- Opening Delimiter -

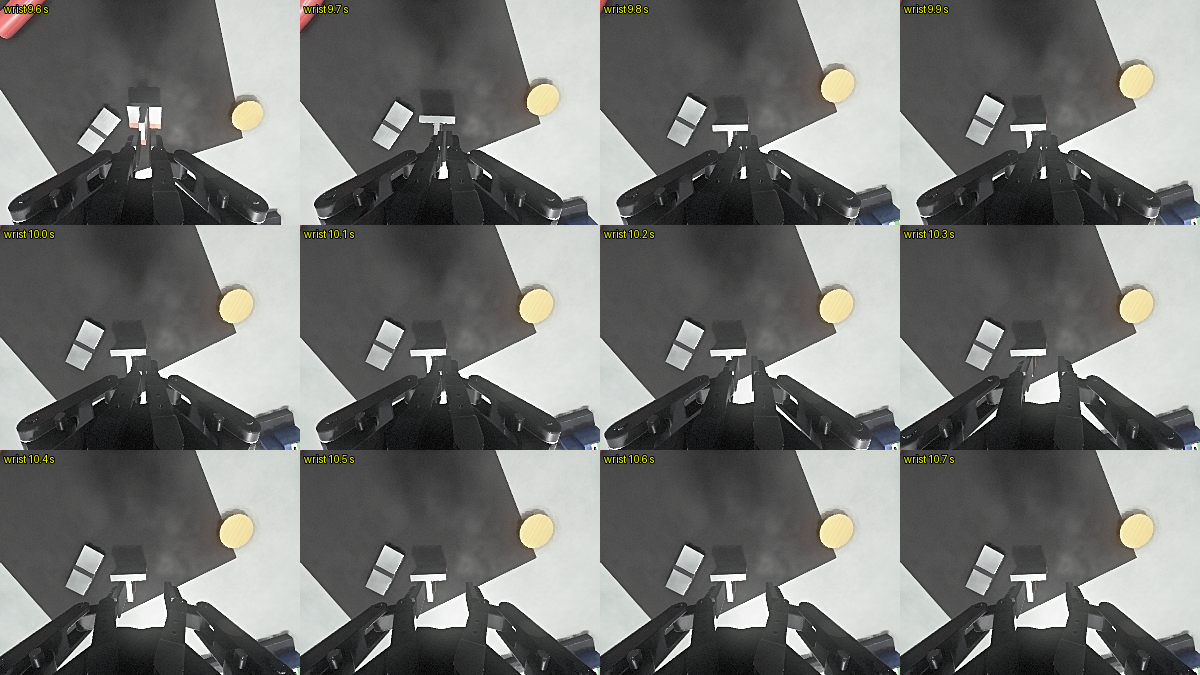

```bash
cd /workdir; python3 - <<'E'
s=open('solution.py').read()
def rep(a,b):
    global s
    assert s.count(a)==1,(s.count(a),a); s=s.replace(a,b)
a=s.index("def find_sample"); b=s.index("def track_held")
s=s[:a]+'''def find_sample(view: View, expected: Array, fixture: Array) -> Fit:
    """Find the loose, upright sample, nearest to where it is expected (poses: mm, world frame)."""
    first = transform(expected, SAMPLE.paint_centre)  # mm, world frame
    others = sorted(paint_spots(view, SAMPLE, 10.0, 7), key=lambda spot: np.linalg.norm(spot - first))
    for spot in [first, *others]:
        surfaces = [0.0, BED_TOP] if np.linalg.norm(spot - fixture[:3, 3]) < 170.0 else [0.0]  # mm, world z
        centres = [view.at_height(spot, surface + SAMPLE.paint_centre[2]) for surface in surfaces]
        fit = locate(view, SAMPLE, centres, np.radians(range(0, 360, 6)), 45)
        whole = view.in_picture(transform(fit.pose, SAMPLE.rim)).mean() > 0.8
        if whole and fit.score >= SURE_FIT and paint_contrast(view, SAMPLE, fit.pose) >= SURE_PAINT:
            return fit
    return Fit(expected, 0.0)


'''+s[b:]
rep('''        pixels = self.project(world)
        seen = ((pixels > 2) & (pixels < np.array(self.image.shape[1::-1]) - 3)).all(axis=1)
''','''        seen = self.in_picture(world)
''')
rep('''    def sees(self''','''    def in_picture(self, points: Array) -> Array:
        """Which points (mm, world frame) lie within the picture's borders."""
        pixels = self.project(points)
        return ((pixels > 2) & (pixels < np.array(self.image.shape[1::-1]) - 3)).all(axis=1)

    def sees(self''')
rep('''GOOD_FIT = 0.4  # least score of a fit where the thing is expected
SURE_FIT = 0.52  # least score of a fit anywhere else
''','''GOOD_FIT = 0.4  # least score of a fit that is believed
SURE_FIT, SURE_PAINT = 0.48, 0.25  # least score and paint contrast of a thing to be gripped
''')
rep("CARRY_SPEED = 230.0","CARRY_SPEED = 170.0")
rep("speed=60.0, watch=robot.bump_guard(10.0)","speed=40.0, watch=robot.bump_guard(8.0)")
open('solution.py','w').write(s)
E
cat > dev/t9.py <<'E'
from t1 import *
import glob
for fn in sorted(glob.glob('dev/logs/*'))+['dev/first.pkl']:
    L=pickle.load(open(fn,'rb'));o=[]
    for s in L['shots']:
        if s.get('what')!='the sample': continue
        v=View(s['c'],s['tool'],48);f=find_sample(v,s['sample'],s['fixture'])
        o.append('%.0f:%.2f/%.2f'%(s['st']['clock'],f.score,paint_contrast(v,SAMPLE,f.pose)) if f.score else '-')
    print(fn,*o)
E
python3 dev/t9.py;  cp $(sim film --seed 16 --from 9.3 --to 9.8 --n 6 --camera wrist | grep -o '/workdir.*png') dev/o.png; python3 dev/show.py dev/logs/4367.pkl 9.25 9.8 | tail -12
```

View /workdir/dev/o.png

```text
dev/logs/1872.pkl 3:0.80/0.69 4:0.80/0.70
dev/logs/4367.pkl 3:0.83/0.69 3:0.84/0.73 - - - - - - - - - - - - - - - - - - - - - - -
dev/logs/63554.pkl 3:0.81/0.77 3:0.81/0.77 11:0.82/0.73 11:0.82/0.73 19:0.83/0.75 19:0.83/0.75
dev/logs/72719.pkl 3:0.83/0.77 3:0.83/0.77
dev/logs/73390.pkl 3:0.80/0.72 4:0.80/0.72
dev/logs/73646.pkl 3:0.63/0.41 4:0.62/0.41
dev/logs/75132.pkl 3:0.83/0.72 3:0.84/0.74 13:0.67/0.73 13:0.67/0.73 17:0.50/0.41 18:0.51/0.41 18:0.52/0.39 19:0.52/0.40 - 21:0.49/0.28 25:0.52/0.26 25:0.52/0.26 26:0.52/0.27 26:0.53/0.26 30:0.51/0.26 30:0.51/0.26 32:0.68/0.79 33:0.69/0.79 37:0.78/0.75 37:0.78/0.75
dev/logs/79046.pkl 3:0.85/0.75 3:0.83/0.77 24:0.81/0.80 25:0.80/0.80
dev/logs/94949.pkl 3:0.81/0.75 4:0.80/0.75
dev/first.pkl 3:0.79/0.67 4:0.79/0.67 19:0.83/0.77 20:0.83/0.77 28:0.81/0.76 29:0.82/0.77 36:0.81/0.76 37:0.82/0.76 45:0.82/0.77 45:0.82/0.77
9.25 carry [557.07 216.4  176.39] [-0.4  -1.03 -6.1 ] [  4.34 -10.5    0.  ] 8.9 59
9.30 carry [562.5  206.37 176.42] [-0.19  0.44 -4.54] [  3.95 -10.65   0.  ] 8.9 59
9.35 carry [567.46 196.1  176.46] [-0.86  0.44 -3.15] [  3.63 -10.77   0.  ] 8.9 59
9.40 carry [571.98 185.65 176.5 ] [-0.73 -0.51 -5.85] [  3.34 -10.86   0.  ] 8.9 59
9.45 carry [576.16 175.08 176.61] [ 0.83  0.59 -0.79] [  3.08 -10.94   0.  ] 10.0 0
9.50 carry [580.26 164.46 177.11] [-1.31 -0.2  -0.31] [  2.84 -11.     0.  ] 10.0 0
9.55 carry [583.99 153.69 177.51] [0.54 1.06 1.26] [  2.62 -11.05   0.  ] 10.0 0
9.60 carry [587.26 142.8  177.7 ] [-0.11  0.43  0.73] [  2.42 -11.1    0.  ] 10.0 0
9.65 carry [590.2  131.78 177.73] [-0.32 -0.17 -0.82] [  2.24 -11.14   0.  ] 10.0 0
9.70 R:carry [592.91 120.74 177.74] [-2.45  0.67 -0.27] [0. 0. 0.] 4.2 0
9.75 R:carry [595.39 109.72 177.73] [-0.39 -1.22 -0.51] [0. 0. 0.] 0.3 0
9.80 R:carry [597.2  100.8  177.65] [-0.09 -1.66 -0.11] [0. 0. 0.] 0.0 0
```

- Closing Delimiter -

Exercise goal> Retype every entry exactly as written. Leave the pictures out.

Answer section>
```bash
cd /workdir; python3 - <<'E'
s=open('solution.py').read()
def rep(a,b):
    global s
    assert s.count(a)==1,(s.count(a),a); s=s.replace(a,b)
a=s.index("def find_sample"); b=s.index("def track_held")
s=s[:a]+'''def find_sample(view: View, expected: Array, fixture: Array) -> Fit:
    """Find the loose, upright sample, nearest to where it is expected (poses: mm, world frame)."""
    first = transform(expected, SAMPLE.paint_centre)  # mm, world frame
    others = sorted(paint_spots(view, SAMPLE, 10.0, 7), key=lambda spot: np.linalg.norm(spot - first))
    for spot in [first, *others]:
        surfaces = [0.0, BED_TOP] if np.linalg.norm(spot - fixture[:3, 3]) < 170.0 else [0.0]  # mm, world z
        centres = [view.at_height(spot, surface + SAMPLE.paint_centre[2]) for surface in surfaces]
        fit = locate(view, SAMPLE, centres, np.radians(range(0, 360, 6)), 45)
        whole = view.in_picture(transform(fit.pose, SAMPLE.rim)).mean() > 0.8
        if whole and fit.score >= SURE_FIT and paint_contrast(view, SAMPLE, fit.pose) >= SURE_PAINT:
            return fit
    return Fit(expected, 0.0)


'''+s[b:]
rep('''        pixels = self.project(world)
        seen = ((pixels > 2) & (pixels < np.array(self.image.shape[1::-1]) - 3)).all(axis=1)
''','''        seen = self.in_picture(world)
''')
rep('''    def sees(self''','''    def in_picture(self, points: Array) -> Array:
        """Which points (mm, world frame) lie within the picture's borders."""
        pixels = self.project(points)
        return ((pixels > 2) & (pixels < np.array(self.image.shape[1::-1]) - 3)).all(axis=1)

    def sees(self''')
rep('''GOOD_FIT = 0.4  # least score of a fit where the thing is expected
SURE_FIT = 0.52  # least score of a fit anywhere else
''','''GOOD_FIT = 0.4  # least score of a fit that is believed
SURE_FIT, SURE_PAINT = 0.48, 0.25  # least score and paint contrast of a thing to be gripped
''')
rep("CARRY_SPEED = 230.0","CARRY_SPEED = 170.0")
rep("speed=60.0, watch=robot.bump_guard(10.0)","speed=40.0, watch=robot.bump_guard(8.0)")
open('solution.py','w').write(s)
E
cat > dev/t9.py <<'E'
from t1 import *
import glob
for fn in sorted(glob.glob('dev/logs/*'))+['dev/first.pkl']:
    L=pickle.load(open(fn,'rb'));o=[]
    for s in L['shots']:
        if s.get('what')!='the sample': continue
        v=View(s['c'],s['tool'],48);f=find_sample(v,s['sample'],s['fixture'])
        o.append('%.0f:%.2f/%.2f'%(s['st']['clock'],f.score,paint_contrast(v,SAMPLE,f.pose)) if f.score else '-')
    print(fn,*o)
E
python3 dev/t9.py;  cp $(sim film --seed 16 --from 9.3 --to 9.8 --n 6 --camera wrist | grep -o '/workdir.*png') dev/o.png; python3 dev/show.py dev/logs/4367.pkl 9.25 9.8 | tail -12
```

View /workdir/dev/o.png

```text
dev/logs/1872.pkl 3:0.80/0.69 4:0.80/0.70
dev/logs/4367.pkl 3:0.83/0.69 3:0.84/0.73 - - - - - - - - - - - - - - - - - - - - - - -
dev/logs/63554.pkl 3:0.81/0.77 3:0.81/0.77 11:0.82/0.73 11:0.82/0.73 19:0.83/0.75 19:0.83/0.75
dev/logs/72719.pkl 3:0.83/0.77 3:0.83/0.77
dev/logs/73390.pkl 3:0.80/0.72 4:0.80/0.72
dev/logs/73646.pkl 3:0.63/0.41 4:0.62/0.41
dev/logs/75132.pkl 3:0.83/0.72 3:0.84/0.74 13:0.67/0.73 13:0.67/0.73 17:0.50/0.41 18:0.51/0.41 18:0.52/0.39 19:0.52/0.40 - 21:0.49/0.28 25:0.52/0.26 25:0.52/0.26 26:0.52/0.27 26:0.53/0.26 30:0.51/0.26 30:0.51/0.26 32:0.68/0.79 33:0.69/0.79 37:0.78/0.75 37:0.78/0.75
dev/logs/79046.pkl 3:0.85/0.75 3:0.83/0.77 24:0.81/0.80 25:0.80/0.80
dev/logs/94949.pkl 3:0.81/0.75 4:0.80/0.75
dev/first.pkl 3:0.79/0.67 4:0.79/0.67 19:0.83/0.77 20:0.83/0.77 28:0.81/0.76 29:0.82/0.77 36:0.81/0.76 37:0.82/0.76 45:0.82/0.77 45:0.82/0.77
9.25 carry [557.07 216.4  176.39] [-0.4  -1.03 -6.1 ] [  4.34 -10.5    0.  ] 8.9 59
9.30 carry [562.5  206.37 176.42] [-0.19  0.44 -4.54] [  3.95 -10.65   0.  ] 8.9 59
9.35 carry [567.46 196.1  176.46] [-0.86  0.44 -3.15] [  3.63 -10.77   0.  ] 8.9 59
9.40 carry [571.98 185.65 176.5 ] [-0.73 -0.51 -5.85] [  3.34 -10.86   0.  ] 8.9 59
9.45 carry [576.16 175.08 176.61] [ 0.83  0.59 -0.79] [  3.08 -10.94   0.  ] 10.0 0
9.50 carry [580.26 164.46 177.11] [-1.31 -0.2  -0.31] [  2.84 -11.     0.  ] 10.0 0
9.55 carry [583.99 153.69 177.51] [0.54 1.06 1.26] [  2.62 -11.05   0.  ] 10.0 0
9.60 carry [587.26 142.8  177.7 ] [-0.11  0.43  0.73] [  2.42 -11.1    0.  ] 10.0 0
9.65 carry [590.2  131.78 177.73] [-0.32 -0.17 -0.82] [  2.24 -11.14   0.  ] 10.0 0
9.70 R:carry [592.91 120.74 177.74] [-2.45  0.67 -0.27] [0. 0. 0.] 4.2 0
9.75 R:carry [595.39 109.72 177.73] [-0.39 -1.22 -0.51] [0. 0. 0.] 0.3 0
9.80 R:carry [597.2  100.8  177.65] [-0.09 -1.66 -0.11] [0. 0. 0.] 0.0 0
```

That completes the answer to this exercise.